Blackstone Plaza (formerly named Kiewit Plaza) is a 210 ft, 15-story high-rise office building in Omaha, Nebraska, United States. It is located at 3555 Farnam Street at the corner of South 36th Street, built from 1960 to 1961 in the modernist architectural style. It has been the headquarters of Berkshire Hathaway since 1962, when Warren Buffett consolidated his six partnerships into one in this building.

== History ==
Blackstone Plaza was officially announced in 1959 as Kiewit Plaza and was developed to be the headquarters of Kiewit Corporation. It was originally designed to be 12 stories tall and was located on the site between the former WOWT building and the Blackstone Hotel. Construction began the following year, and design plans changed to add an additional 3 floors. Kiewit Plaza officially opened in 1961. Kiewit Plaza also became the headquarters of Berkshire Hathaway that same year.

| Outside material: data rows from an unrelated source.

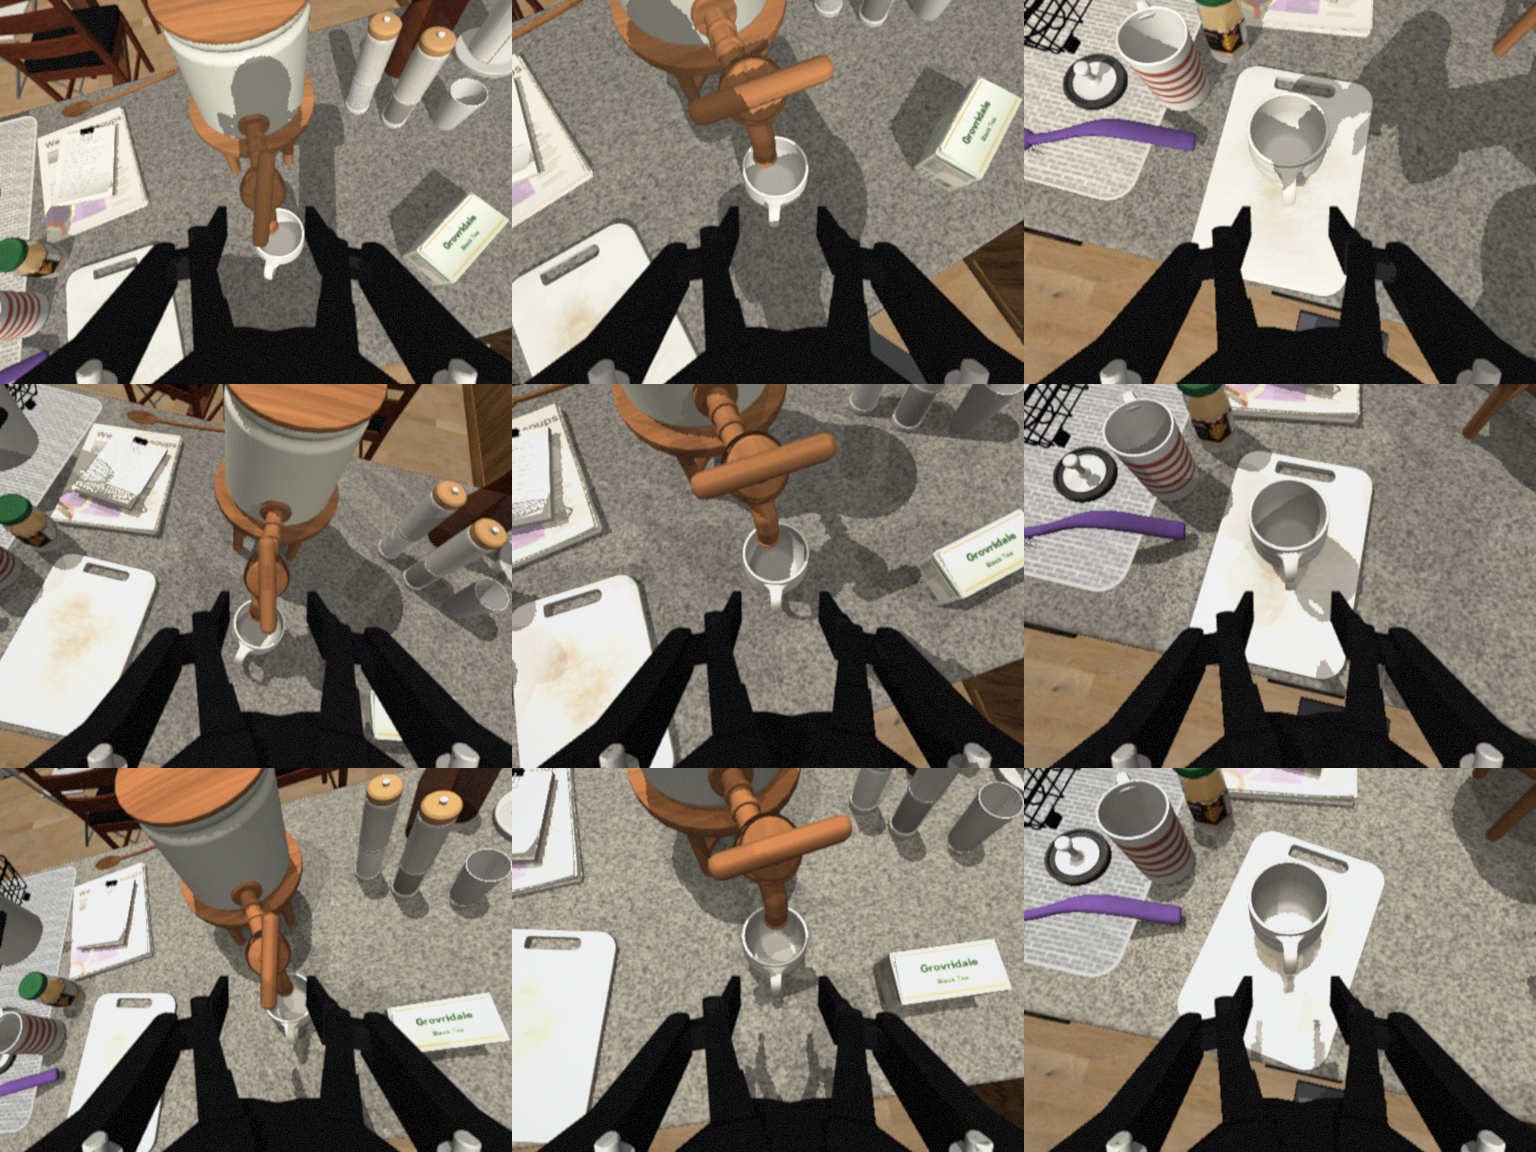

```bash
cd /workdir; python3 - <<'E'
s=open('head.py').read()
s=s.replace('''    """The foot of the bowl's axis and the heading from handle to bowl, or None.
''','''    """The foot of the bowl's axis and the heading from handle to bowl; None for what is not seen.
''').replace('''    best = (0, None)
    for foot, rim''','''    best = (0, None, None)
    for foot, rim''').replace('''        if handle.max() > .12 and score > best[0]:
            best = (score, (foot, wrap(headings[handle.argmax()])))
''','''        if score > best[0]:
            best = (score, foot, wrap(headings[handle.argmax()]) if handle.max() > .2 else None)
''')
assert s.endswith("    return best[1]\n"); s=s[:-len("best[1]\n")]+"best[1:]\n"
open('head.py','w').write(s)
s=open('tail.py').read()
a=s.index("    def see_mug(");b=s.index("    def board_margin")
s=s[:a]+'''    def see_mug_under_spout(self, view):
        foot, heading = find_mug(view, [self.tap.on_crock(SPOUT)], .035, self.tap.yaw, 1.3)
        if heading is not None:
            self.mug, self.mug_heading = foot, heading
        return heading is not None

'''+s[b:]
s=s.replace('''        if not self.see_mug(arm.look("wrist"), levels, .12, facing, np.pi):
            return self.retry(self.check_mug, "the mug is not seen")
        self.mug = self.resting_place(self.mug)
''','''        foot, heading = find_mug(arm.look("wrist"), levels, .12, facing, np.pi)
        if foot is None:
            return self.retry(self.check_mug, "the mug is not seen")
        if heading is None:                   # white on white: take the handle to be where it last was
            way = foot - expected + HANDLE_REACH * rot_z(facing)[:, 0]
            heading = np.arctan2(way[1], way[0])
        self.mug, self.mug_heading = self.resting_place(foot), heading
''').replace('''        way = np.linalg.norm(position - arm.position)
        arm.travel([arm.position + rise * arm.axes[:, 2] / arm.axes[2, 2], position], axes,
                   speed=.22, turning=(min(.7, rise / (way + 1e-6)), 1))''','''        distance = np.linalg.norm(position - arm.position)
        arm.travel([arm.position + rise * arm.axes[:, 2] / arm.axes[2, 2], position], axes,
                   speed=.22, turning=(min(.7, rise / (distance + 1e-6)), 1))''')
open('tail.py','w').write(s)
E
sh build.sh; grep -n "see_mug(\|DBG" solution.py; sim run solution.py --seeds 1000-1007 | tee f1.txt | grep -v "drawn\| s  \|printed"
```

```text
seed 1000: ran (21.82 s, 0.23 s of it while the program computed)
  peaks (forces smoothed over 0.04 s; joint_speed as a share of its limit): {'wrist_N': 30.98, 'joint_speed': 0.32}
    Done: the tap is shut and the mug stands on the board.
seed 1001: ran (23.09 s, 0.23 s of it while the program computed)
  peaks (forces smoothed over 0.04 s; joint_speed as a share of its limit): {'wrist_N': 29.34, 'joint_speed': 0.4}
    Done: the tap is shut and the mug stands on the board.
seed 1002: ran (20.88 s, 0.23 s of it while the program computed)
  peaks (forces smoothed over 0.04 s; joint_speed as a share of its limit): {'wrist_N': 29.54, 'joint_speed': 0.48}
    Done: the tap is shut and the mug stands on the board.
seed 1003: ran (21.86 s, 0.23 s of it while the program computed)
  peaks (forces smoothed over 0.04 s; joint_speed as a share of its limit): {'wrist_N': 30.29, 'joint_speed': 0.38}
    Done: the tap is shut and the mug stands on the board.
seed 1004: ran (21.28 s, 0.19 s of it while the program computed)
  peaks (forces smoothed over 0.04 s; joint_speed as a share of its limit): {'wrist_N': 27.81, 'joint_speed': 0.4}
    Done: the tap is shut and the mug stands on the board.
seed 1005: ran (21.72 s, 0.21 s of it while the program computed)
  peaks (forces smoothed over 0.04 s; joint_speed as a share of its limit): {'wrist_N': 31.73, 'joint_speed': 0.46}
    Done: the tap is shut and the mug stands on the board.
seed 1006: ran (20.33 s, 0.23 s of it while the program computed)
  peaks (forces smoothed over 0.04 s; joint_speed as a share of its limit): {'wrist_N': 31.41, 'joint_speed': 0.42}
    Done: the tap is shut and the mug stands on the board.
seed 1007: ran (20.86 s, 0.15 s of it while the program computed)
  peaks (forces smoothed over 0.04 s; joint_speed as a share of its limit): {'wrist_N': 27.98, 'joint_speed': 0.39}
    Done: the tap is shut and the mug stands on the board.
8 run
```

Kiewit Plaza was purchased by Blackstone Plaza LLC on October 15, 2019 during redevelopments in the Blackstone neighborhood of Omaha. Kiewit Corporation moved its headquarters to North Downtown Omaha in 2022. Renovations to the building began in 2020, with the Kiewit signage being removed, and the building being re-branded to Blackstone Plaza. Blackstone Plaza's facade was also painted black to match the name. Since 2022, the building is home to WOWT Channel 6. Out of Berkshire Hathaway's nearly 400,000 employees, only 27 were employed at Blackstone Plaza as of the end of 2024.